The liberal historian Arthur Schlesinger, Jr., wrote in 1947 that "there seems no inherent obstacle to the gradual advance of socialism in the United States through a series of New Deals." Five-and-a-half decades later, the conservative columnist and commentator George Will wrote that we had experienced "the intellectual collapse of socialism" around the world.[11]
The one political constant throughout these years was the rise of the Right, whose ascent to national power and prominence was interrupted by the death of its leaders, calamitous defeats at the polls, constant feuding within its ranks over means and ends, and the hostility of the prevailing liberal establishment.
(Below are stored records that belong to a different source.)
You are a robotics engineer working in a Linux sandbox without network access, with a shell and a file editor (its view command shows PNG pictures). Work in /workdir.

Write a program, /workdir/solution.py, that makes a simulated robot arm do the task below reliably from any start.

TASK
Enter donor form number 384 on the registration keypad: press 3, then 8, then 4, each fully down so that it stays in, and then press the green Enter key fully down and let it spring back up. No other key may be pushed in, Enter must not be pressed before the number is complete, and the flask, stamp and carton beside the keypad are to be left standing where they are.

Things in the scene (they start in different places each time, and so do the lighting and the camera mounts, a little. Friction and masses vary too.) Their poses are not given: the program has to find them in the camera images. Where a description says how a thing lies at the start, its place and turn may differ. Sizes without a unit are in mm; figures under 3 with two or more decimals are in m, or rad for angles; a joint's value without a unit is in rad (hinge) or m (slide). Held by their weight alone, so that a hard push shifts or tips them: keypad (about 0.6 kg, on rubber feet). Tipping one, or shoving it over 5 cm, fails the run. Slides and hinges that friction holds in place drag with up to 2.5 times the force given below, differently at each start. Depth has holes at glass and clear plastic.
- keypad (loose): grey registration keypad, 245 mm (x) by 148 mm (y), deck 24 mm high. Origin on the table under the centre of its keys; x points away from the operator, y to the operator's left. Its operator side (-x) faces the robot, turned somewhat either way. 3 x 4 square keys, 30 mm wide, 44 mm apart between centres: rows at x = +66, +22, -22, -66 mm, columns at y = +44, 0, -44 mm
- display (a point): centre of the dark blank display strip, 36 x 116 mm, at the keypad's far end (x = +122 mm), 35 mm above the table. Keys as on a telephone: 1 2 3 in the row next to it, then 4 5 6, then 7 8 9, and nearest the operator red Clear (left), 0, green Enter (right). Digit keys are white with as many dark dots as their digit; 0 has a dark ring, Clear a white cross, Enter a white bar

But through the power of its ideas-- linked by the priceless principle of ordered liberty--and the successful political application of those ideas, the conservative movement became a major and often dominant player in the political and economic realms of our nation.
So it was and so it is in these times of crisis and doubt and even fear, when conservative values are called for--prudence, not rashness; custom, not the impulse of the moment; a transcendent faith, not a fatal conceit; reform, not revolution. As we seek solutions to problems that seem almost unsolvable, we should recall the wisdom of T. S. Eliot, who reminded us that no great cause is wholly lost, because no great cause is ever wholly gained.
Lee Edwards, Ph.D., is Distinguished Fellow in Conservative Thought in the B. Kenneth Simon Center for American Studies at The Heritage Foundation and a leading historian of the American conservative movement.